Он вспомнил коробочку, наполненную милыми вещицами покойной баронессы, и трогательный рассказ о куколке. Непроизвольно глаза наполнились слезами. Он не плакал, когда его арестовали и вели по Главной улице, как злодея, он не впал в уныние в тесной тюремной камере, но теперь, когда он понял, как вероломно его обманули, предательские слёзы увлажнили ресницы.
О некоторых событиях у Маттео даже после разрыва с бароном сохранились светлые воспоминания. То утро, когда он принял в подарок янтарную деву, было одним из них. Теперь эти воспоминания превратились в источник безграничной печали. «Пусть ветер шепчет о любви, а волны плещутся о берег».

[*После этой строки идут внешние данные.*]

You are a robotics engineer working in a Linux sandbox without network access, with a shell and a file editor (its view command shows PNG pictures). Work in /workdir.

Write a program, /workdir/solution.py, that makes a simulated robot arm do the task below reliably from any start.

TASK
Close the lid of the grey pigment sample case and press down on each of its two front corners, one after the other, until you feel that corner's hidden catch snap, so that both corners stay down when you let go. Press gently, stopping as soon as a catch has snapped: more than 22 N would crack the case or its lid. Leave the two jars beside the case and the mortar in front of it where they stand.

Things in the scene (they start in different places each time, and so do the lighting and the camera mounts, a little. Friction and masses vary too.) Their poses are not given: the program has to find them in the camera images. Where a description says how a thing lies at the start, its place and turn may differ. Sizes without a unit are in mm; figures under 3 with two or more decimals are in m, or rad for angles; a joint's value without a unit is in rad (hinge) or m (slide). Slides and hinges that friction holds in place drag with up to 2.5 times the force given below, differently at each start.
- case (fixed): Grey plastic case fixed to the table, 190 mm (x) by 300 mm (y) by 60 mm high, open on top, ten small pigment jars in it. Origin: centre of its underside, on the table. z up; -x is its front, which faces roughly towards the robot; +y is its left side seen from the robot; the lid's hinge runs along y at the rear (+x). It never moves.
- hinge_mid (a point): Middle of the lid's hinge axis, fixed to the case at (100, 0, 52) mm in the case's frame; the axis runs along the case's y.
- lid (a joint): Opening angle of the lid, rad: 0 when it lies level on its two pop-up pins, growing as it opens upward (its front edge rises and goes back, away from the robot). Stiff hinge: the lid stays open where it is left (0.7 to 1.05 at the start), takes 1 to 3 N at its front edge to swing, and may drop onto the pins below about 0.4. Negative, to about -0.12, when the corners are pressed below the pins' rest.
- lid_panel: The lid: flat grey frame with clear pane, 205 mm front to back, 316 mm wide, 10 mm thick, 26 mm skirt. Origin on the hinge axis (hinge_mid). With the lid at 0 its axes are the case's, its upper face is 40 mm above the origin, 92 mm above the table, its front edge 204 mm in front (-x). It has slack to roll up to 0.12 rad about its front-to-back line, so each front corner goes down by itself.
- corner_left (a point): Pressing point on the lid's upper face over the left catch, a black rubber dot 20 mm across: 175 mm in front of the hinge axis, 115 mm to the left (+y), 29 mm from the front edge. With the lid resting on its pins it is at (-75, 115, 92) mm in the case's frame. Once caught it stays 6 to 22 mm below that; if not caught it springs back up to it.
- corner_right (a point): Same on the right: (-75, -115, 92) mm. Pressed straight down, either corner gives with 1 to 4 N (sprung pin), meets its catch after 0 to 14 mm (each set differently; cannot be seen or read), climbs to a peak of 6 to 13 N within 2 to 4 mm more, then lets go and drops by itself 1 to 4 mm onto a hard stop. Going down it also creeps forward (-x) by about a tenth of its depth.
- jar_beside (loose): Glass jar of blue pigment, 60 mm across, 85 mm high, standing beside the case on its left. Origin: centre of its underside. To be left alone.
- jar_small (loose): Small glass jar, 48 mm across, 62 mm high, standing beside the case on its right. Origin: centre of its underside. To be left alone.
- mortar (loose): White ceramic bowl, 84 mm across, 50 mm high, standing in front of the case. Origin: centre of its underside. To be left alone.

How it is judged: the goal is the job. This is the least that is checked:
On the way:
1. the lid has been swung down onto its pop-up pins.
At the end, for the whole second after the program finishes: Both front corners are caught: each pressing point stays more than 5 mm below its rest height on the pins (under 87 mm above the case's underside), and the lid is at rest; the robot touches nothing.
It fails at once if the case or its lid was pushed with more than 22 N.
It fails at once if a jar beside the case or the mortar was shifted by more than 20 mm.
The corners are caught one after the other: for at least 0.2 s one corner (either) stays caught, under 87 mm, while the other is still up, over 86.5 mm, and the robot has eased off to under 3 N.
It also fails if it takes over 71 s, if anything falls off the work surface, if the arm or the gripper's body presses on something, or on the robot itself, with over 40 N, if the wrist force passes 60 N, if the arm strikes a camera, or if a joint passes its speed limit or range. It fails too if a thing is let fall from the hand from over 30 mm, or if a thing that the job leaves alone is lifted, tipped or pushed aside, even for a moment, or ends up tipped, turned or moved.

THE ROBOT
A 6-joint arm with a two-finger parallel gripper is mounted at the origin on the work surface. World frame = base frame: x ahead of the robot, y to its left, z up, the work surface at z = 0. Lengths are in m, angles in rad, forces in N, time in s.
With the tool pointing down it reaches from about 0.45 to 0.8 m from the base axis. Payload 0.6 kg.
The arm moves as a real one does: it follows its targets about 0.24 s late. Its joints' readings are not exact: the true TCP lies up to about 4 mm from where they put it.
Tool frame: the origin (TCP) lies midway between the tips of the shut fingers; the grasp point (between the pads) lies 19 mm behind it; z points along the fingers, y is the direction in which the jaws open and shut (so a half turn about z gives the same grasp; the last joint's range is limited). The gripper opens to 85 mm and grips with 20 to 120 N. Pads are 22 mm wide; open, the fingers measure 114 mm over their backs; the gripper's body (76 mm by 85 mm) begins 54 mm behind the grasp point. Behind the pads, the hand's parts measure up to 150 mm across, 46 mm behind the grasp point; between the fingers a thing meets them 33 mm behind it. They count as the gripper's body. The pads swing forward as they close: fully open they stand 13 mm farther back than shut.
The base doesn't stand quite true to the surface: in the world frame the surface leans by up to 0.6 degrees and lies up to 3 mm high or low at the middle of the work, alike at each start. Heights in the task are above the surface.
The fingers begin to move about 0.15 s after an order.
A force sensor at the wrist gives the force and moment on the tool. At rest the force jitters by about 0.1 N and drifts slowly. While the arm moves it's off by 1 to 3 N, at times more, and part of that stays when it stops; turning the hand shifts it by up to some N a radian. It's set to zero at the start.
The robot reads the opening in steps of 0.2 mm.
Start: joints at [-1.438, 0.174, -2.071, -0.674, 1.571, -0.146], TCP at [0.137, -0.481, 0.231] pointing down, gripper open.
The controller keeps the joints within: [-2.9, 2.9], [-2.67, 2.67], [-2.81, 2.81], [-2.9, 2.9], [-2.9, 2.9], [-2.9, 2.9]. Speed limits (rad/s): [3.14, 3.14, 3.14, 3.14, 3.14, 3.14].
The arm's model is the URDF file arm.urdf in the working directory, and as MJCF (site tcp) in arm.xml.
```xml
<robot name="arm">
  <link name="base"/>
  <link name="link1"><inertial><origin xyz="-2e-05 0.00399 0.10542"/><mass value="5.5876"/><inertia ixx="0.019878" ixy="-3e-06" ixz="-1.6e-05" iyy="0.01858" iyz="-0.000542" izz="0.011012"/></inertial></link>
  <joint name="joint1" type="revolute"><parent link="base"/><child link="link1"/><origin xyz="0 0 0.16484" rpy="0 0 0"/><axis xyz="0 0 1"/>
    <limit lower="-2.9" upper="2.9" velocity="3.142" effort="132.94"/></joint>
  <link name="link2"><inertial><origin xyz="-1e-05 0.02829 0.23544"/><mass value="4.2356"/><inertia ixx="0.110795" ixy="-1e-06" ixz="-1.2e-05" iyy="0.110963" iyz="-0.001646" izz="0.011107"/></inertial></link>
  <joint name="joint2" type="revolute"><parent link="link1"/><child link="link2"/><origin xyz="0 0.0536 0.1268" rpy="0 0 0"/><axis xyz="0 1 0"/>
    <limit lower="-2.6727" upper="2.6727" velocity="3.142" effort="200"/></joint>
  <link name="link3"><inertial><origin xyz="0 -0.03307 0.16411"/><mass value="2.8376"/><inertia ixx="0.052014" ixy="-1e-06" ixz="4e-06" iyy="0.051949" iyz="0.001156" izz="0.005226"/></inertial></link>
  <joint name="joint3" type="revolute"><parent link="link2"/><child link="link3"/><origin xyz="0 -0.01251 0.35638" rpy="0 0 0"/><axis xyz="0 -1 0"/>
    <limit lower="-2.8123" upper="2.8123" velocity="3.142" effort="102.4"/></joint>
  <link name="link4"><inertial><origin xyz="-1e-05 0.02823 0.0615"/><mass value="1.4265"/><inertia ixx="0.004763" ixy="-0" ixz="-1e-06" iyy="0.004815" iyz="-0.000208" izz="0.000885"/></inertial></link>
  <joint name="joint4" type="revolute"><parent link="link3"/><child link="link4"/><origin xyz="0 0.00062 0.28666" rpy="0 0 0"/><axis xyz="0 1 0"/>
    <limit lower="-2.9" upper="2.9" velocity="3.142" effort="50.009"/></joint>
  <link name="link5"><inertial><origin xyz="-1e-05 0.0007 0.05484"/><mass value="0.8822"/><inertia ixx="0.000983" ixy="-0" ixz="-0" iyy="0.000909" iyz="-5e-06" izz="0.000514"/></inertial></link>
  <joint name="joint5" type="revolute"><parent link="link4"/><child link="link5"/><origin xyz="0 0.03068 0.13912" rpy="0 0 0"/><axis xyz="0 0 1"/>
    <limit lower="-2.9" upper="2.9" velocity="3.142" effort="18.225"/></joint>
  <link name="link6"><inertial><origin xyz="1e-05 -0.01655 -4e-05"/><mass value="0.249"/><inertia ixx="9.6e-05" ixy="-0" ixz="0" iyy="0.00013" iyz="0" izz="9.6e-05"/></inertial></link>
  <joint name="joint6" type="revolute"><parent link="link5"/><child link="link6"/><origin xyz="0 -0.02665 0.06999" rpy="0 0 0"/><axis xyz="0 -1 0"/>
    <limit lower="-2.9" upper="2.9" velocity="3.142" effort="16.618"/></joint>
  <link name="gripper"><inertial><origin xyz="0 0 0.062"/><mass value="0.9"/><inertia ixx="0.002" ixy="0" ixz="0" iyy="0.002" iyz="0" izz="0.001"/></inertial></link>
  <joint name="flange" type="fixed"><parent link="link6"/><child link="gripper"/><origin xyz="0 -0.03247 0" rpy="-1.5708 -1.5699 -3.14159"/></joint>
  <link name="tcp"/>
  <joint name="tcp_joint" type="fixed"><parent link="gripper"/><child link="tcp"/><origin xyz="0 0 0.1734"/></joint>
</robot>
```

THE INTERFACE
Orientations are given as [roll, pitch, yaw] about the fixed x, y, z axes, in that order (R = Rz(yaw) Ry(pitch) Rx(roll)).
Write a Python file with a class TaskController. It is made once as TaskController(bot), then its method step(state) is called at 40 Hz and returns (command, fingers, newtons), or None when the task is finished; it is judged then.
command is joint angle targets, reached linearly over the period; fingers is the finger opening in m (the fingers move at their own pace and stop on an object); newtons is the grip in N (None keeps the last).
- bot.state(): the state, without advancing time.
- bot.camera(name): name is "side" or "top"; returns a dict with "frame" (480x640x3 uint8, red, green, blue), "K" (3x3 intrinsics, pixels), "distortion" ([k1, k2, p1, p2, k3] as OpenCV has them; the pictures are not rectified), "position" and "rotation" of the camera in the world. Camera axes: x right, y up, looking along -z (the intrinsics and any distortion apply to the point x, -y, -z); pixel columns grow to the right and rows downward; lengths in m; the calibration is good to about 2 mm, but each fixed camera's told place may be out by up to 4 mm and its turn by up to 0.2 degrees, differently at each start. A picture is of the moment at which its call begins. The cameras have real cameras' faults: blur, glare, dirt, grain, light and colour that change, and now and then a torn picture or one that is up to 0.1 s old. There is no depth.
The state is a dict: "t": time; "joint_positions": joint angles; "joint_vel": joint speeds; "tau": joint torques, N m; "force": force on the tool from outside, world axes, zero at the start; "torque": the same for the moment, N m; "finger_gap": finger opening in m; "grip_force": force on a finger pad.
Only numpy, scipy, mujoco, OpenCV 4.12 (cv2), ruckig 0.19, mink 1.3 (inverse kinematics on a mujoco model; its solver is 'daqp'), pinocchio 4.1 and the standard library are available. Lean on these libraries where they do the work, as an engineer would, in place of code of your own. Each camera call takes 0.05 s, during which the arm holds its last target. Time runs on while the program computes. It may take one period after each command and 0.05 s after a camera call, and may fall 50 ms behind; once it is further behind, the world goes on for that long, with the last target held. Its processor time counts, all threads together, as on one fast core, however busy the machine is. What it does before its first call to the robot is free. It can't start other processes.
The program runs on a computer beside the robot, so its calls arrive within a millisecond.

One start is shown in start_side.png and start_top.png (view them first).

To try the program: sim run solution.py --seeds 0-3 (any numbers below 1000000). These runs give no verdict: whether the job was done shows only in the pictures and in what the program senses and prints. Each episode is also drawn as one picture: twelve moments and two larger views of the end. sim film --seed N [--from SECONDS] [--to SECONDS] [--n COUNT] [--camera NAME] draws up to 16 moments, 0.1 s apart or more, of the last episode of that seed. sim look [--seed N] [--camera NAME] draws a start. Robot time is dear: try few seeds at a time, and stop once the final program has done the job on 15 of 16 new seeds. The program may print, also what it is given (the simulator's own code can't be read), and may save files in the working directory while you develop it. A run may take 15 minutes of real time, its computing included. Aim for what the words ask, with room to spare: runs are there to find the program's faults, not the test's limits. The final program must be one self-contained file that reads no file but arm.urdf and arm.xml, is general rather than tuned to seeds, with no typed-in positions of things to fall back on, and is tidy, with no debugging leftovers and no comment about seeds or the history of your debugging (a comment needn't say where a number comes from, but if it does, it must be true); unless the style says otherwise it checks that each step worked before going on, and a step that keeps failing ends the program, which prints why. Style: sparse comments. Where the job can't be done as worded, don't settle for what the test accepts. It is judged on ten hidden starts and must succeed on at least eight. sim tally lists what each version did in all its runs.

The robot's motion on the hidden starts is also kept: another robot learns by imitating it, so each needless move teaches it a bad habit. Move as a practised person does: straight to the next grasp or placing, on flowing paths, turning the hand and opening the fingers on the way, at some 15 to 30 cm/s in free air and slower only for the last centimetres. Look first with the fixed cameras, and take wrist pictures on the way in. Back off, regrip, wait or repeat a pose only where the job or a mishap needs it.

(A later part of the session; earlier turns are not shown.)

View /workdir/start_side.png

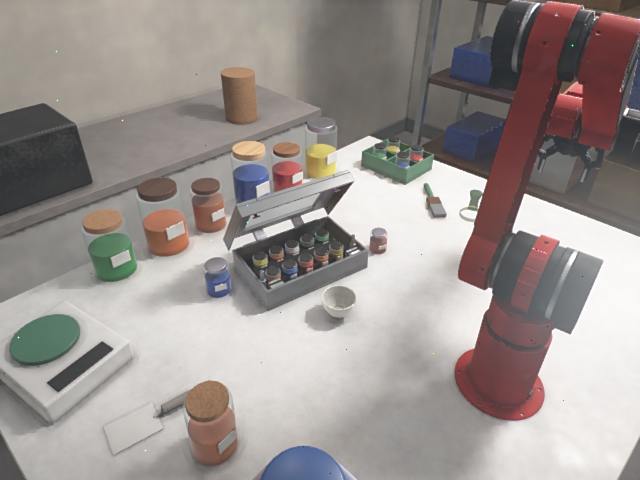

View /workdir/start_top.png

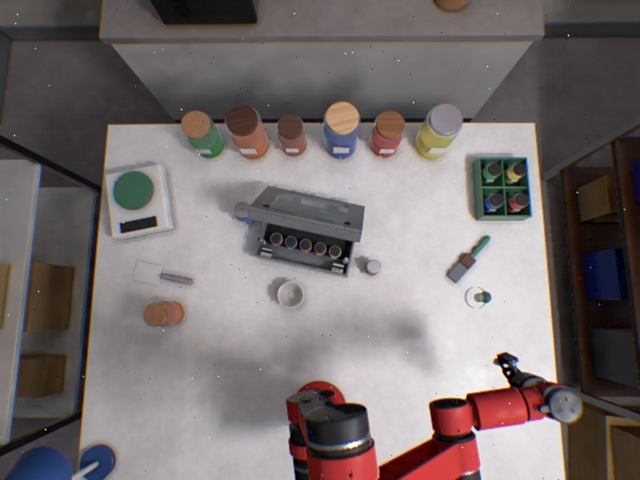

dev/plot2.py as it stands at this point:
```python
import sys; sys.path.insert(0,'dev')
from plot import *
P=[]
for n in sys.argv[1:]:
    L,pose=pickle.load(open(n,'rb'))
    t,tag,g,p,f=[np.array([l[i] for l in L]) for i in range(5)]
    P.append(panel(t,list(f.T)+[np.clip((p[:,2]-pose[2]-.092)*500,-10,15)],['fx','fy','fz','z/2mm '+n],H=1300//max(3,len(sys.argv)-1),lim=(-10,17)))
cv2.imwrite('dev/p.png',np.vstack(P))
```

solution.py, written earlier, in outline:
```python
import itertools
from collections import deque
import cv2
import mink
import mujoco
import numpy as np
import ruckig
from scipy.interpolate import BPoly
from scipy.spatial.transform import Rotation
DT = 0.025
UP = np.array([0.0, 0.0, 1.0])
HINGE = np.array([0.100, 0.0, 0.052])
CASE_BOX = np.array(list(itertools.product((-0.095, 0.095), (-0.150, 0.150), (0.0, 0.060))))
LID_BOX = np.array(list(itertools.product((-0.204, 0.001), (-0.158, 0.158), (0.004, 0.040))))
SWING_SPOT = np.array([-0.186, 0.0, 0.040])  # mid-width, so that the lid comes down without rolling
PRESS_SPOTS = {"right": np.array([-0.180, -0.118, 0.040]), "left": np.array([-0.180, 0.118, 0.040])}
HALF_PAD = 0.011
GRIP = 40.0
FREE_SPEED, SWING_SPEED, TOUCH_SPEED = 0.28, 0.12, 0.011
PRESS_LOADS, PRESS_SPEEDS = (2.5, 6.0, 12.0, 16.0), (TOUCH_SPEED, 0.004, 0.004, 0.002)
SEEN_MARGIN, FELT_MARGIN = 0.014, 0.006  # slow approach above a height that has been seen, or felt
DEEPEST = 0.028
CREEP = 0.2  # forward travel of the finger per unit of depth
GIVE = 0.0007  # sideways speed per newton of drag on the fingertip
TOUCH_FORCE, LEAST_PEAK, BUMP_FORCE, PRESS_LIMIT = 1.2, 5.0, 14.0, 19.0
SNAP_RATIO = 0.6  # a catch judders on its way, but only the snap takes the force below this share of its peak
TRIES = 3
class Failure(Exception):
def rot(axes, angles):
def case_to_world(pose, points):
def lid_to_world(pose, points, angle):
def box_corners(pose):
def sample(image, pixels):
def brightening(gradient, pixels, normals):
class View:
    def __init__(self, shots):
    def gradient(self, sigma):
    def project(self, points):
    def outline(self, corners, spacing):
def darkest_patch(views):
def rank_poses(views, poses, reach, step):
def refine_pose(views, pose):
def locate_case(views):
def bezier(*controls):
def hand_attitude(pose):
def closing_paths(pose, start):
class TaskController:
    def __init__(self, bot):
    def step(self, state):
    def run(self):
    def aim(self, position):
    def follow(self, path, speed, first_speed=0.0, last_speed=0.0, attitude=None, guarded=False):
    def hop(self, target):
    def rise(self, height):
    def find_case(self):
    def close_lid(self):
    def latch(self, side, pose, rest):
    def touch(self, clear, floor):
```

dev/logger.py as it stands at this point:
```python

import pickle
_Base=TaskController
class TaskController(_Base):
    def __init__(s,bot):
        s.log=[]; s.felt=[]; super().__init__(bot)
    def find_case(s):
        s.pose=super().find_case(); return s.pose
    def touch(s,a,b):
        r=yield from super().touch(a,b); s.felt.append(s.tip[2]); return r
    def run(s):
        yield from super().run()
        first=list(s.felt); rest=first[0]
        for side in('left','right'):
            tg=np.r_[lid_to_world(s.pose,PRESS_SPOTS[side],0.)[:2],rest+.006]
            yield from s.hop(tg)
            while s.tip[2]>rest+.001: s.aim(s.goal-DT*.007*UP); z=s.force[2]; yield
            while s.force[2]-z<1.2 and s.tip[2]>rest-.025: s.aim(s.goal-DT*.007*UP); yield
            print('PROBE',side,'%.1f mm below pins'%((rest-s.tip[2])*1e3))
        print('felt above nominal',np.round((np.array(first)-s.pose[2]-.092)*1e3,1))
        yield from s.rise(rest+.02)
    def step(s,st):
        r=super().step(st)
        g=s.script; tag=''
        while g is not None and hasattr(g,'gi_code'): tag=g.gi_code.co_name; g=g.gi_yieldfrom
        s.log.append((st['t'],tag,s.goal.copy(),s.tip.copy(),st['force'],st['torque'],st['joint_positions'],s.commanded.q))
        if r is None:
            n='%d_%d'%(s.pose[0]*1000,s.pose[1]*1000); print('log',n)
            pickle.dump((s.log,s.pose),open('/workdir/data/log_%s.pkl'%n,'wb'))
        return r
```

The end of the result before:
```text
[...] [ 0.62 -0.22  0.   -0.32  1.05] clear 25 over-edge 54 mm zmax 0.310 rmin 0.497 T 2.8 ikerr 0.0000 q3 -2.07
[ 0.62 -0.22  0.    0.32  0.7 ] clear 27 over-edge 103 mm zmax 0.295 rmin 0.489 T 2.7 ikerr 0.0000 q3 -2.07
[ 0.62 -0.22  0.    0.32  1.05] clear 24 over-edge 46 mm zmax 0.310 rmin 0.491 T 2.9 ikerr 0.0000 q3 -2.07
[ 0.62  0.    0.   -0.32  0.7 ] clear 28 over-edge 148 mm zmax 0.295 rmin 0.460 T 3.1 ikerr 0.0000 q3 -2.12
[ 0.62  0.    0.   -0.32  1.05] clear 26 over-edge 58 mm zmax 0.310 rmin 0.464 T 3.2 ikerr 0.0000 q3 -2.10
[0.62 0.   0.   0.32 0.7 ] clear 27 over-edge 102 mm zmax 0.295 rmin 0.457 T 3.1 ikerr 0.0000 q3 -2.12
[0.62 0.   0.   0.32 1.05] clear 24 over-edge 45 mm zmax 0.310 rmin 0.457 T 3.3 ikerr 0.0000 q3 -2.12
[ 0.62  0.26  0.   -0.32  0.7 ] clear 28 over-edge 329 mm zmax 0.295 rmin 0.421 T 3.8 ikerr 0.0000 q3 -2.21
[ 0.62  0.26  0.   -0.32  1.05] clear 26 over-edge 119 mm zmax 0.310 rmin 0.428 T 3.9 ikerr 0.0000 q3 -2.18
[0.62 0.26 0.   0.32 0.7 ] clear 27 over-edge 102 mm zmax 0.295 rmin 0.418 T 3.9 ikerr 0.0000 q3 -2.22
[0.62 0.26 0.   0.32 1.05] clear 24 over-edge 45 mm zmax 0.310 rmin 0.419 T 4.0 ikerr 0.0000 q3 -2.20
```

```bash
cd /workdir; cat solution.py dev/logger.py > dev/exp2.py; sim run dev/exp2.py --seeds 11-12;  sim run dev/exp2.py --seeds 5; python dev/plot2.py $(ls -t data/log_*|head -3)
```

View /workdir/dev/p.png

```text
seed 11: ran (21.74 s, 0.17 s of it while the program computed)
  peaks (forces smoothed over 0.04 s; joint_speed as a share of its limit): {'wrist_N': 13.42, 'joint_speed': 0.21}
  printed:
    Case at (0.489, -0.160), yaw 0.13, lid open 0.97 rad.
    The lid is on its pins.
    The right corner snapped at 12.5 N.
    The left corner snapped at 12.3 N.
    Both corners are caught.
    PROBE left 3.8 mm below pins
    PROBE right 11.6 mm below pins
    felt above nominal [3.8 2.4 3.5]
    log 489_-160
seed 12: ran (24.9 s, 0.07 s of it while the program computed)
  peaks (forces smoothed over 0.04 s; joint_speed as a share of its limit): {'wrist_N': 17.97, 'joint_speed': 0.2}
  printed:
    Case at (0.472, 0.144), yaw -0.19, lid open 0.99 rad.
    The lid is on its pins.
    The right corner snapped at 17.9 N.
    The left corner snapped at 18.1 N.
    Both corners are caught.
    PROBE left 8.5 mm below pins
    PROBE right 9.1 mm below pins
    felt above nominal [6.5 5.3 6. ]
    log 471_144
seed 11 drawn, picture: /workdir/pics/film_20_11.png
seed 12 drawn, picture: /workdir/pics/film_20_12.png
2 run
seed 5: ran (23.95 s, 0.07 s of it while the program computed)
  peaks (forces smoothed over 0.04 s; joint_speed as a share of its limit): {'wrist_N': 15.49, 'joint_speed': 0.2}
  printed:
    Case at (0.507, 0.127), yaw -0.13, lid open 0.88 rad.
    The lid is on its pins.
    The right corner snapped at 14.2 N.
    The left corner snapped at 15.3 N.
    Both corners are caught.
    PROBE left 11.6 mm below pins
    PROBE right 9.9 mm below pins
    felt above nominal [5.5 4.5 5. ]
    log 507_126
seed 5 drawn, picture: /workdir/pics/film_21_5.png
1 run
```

— Это игрушка для удовлетворения похоти. Там, где вы её купили, продаются приапы со вздыбленными органами и черти с толстыми хвостами. Надеюсь, не надо объяснять, как их используют?
Подручный хихикнул, а Маттео побледнел от липкого тошнотворного ужаса. Он без труда догадался, кто предал его правосудию: лишь один человек в мире знал о нём так много, что мог погубить. Маттео давно смирился с тем, что барон разбил ему сердце, — походя и, может быть, случайно. Так человек, ненароком раздавивший майского жука, не чувствует угрызений совести. Но по какой жестокой и непостижимой прихоти барон решил отнять у него жизнь, Маттео не понимал. Одно дело — позабавиться с простаком, другое — послать его на страшную и позорную смерть. Он поднял лицо, чтобы не дать слезам пролиться.
Клее дал знак, и мальчишка-подручный поставил для Маттео стул. Тот с облегчением сел. Его ноги дрожали, а горло сжималось от спазмов. Клее спросил:
— А что вы скажете об этом предмете одежды? — он достал кружевные кальсоны. — Это тоже сосуд?